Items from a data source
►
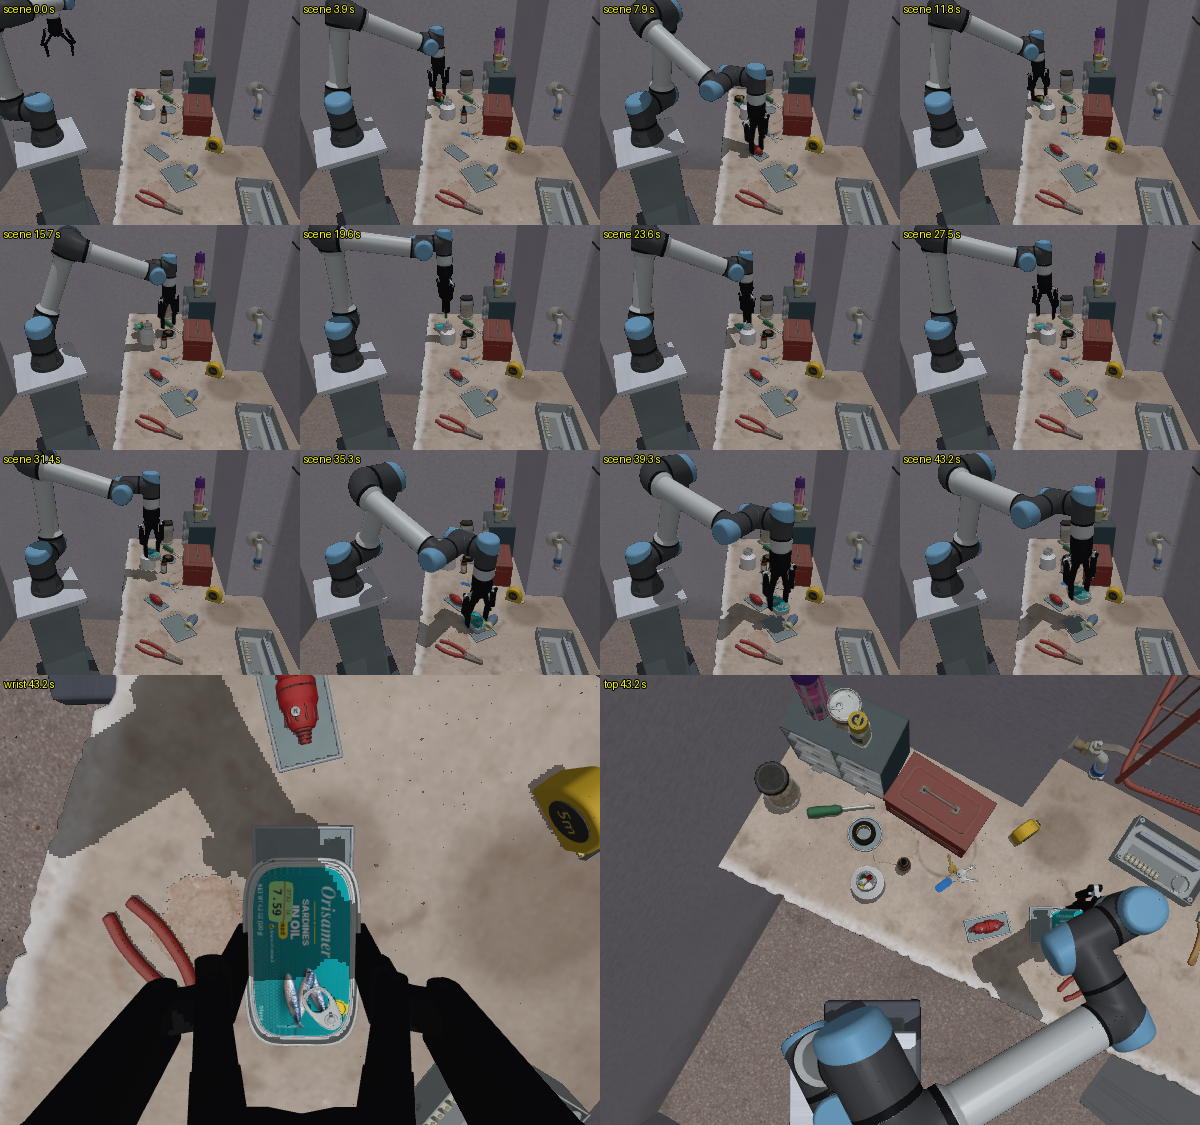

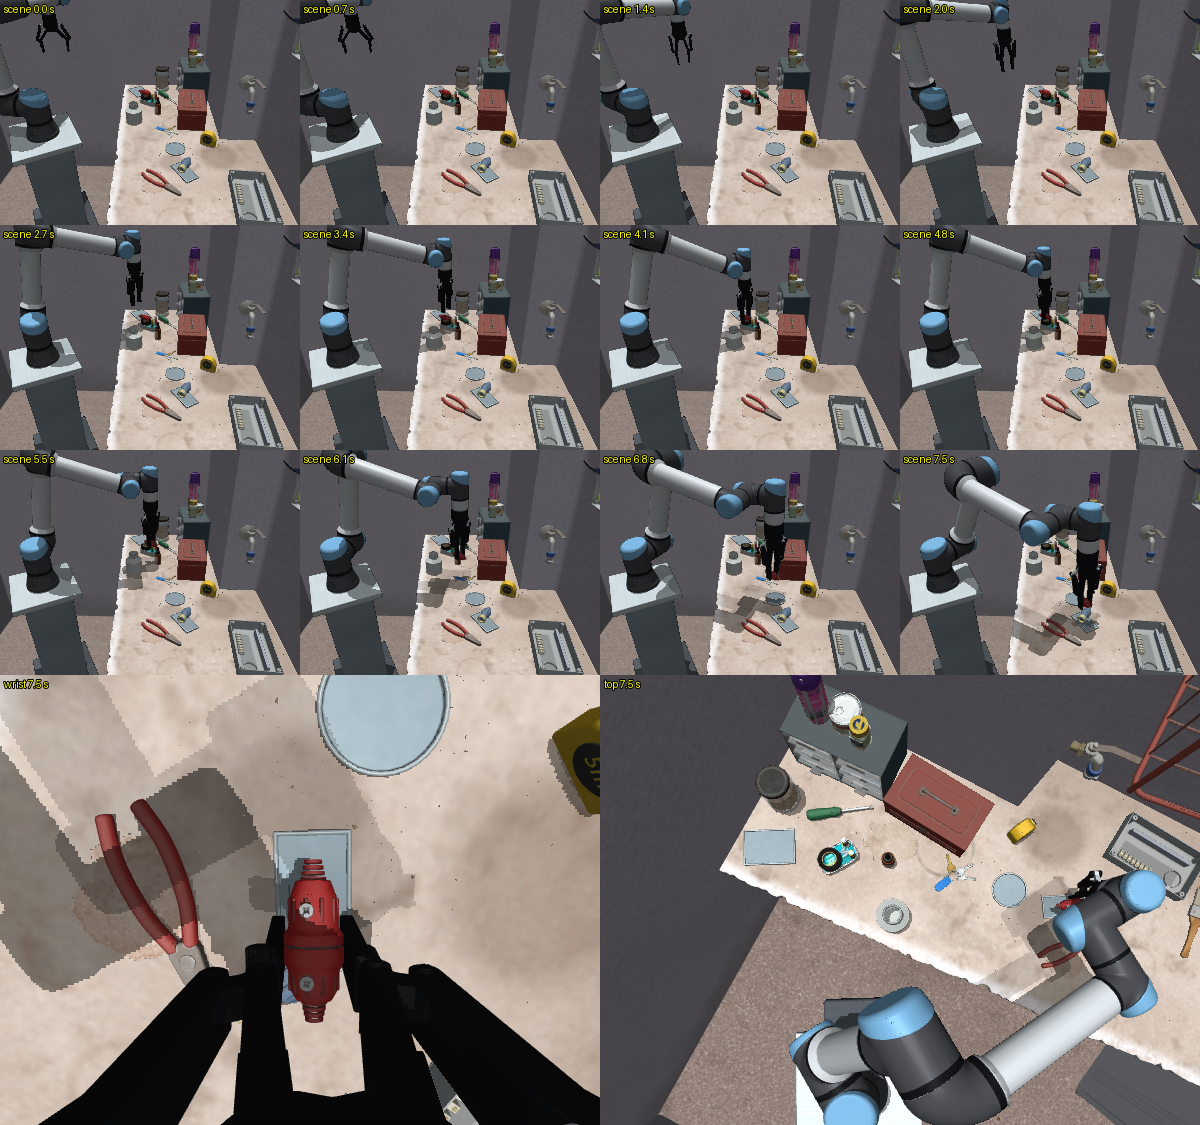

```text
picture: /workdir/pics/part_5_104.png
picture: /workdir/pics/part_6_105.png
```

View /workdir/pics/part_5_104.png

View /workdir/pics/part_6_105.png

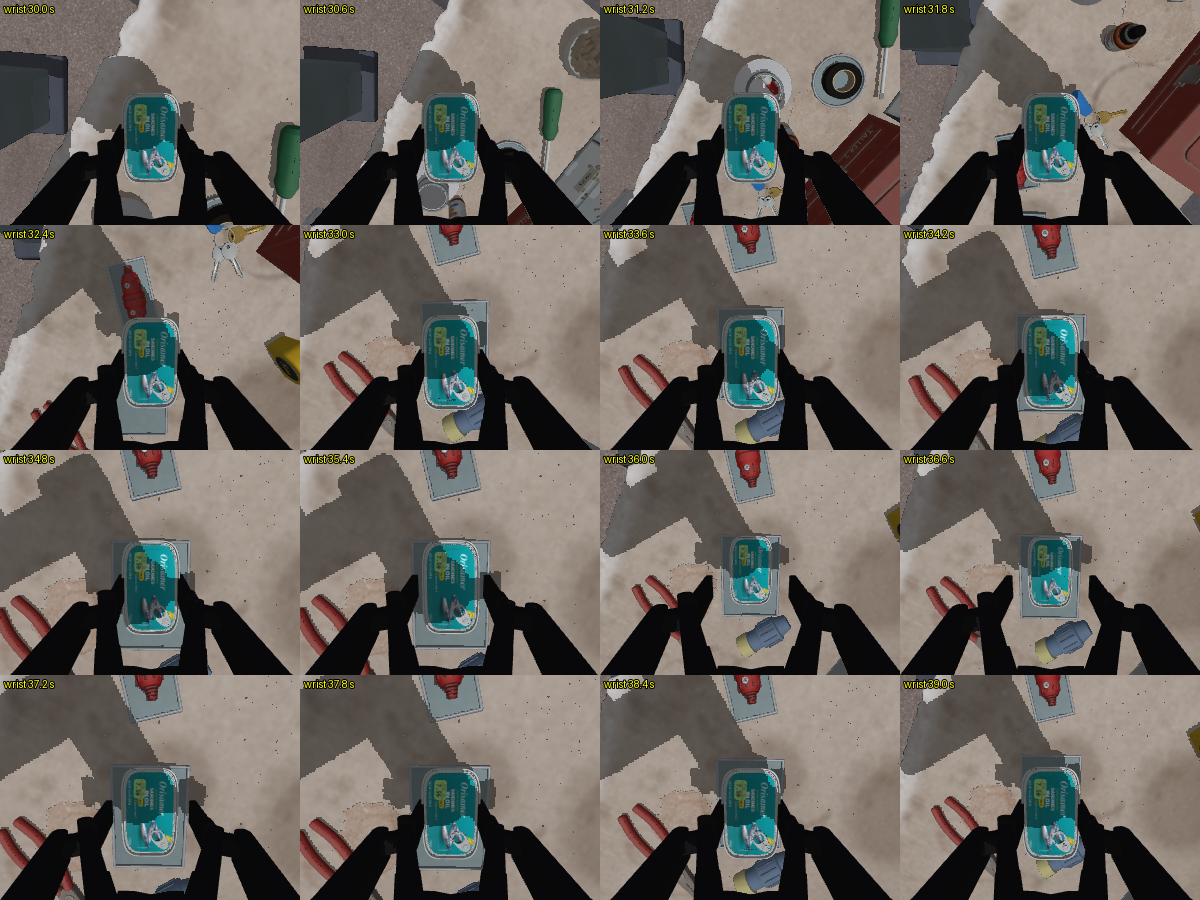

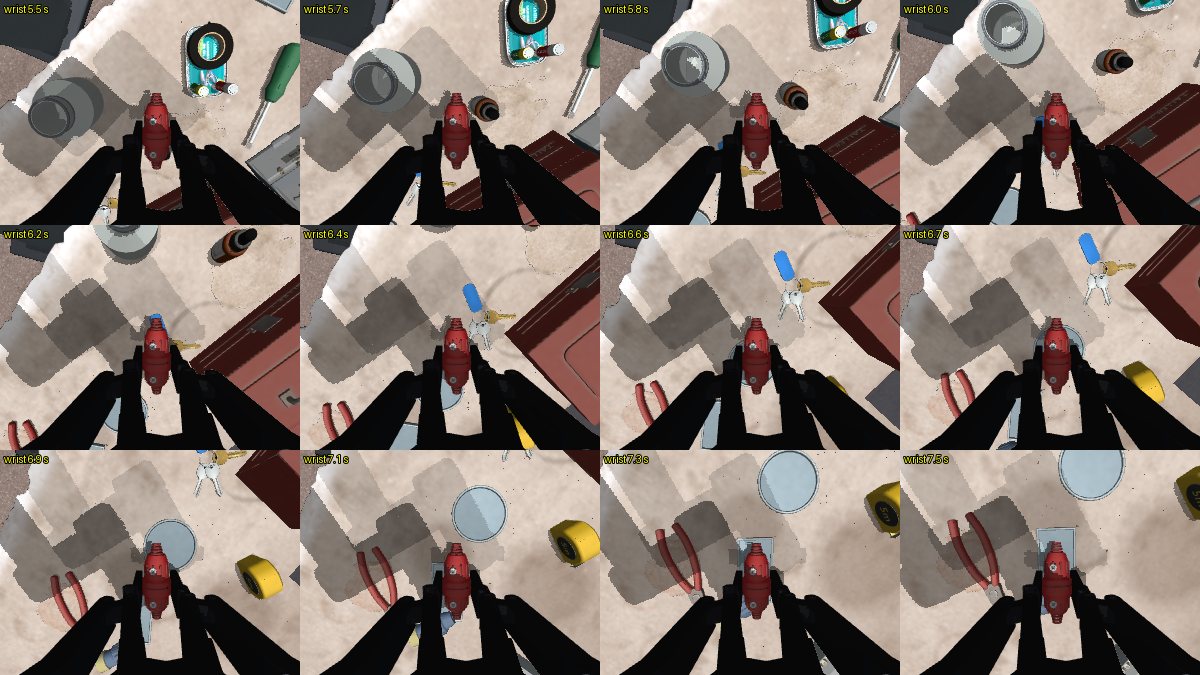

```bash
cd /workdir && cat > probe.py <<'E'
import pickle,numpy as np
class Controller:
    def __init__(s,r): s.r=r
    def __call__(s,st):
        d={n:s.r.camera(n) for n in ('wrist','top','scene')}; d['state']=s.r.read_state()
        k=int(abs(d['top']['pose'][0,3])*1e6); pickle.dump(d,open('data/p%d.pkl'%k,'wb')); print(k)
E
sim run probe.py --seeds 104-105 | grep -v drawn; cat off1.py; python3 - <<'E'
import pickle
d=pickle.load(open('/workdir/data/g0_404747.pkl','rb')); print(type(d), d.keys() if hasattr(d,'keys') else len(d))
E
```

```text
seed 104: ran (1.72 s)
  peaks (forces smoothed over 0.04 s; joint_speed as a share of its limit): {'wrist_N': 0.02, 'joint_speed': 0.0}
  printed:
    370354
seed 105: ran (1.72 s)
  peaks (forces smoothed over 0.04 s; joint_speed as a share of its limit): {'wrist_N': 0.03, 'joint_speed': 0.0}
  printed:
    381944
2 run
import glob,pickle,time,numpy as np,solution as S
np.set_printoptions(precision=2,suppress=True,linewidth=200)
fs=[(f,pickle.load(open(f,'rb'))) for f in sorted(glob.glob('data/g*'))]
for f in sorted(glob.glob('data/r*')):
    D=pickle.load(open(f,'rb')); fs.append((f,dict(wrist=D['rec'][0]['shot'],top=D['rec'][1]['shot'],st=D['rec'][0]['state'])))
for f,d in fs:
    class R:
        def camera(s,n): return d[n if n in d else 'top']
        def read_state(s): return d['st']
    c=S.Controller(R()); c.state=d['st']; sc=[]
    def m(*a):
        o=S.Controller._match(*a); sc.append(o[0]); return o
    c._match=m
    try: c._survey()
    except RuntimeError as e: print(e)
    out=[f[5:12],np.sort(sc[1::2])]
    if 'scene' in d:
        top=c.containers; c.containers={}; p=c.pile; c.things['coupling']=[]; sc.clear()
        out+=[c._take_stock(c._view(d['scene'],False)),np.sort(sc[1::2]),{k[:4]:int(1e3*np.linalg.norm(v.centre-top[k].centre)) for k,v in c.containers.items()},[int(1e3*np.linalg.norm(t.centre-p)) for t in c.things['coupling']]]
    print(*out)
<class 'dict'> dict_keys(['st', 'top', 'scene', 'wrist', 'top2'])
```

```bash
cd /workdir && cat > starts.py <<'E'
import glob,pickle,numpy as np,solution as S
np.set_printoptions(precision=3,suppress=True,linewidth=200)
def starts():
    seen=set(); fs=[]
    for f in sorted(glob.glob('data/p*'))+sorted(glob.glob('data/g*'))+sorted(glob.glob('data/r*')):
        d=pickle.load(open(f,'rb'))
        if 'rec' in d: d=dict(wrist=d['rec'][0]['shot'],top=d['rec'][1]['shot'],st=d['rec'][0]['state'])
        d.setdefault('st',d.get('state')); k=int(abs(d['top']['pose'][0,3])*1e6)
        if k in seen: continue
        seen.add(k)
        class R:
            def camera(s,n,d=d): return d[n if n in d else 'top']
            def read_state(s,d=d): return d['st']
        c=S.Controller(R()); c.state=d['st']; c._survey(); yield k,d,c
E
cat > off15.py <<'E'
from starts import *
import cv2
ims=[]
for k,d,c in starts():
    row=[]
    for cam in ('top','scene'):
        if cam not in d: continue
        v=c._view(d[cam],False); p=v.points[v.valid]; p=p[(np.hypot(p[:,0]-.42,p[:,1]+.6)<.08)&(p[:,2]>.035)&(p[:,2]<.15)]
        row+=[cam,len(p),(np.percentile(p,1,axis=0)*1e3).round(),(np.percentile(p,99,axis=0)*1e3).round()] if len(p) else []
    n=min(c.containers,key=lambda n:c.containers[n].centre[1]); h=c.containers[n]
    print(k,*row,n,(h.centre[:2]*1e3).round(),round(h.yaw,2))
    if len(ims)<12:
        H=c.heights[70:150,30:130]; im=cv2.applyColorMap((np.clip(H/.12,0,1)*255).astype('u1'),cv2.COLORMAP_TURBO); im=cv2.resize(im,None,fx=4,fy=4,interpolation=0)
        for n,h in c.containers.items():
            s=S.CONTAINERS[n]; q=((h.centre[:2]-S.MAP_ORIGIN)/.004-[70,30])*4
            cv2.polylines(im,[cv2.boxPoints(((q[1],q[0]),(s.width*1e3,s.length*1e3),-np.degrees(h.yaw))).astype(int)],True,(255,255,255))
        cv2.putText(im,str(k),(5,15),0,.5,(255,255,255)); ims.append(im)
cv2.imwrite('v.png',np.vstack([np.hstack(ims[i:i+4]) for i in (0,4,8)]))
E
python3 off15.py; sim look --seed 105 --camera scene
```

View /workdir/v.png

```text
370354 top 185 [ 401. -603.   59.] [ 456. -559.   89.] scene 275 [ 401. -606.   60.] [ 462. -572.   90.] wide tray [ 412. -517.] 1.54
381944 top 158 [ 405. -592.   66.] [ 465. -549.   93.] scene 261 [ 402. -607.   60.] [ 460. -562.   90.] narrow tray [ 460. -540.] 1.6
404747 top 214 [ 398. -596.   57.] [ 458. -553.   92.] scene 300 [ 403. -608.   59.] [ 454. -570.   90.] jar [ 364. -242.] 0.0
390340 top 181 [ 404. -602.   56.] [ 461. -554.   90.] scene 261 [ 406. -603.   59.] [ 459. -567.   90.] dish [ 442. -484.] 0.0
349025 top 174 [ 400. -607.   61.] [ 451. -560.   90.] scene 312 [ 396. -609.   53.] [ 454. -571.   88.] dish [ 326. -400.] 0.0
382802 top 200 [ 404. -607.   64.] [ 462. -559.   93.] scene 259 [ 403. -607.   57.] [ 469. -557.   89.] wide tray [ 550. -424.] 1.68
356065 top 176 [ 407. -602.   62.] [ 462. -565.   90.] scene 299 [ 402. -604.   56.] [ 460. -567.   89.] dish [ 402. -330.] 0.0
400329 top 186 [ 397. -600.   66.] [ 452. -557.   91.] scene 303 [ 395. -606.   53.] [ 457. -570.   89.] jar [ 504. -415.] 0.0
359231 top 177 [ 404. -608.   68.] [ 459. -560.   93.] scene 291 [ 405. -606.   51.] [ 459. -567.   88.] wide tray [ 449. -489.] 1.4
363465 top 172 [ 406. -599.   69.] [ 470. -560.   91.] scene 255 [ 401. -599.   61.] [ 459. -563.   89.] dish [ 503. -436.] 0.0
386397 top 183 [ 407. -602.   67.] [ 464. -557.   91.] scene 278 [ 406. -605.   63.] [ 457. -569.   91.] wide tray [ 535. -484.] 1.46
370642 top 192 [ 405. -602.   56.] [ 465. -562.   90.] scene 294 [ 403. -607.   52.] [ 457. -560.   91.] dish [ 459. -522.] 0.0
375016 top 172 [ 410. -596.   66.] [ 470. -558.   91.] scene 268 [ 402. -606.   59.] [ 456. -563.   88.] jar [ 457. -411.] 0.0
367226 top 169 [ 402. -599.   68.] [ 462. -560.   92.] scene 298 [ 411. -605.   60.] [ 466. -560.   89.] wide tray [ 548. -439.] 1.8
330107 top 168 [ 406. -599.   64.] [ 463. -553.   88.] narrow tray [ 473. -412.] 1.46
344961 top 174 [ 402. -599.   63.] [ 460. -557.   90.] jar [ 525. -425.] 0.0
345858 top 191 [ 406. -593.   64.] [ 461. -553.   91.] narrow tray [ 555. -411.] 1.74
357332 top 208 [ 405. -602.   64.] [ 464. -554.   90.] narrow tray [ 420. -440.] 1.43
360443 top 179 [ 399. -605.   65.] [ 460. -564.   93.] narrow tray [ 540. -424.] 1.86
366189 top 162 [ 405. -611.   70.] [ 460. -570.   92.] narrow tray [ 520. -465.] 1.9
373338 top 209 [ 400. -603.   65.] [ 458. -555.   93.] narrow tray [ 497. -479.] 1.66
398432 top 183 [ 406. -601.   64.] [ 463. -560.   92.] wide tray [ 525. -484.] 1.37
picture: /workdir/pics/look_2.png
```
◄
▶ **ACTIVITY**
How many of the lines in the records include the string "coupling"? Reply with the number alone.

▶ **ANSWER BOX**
2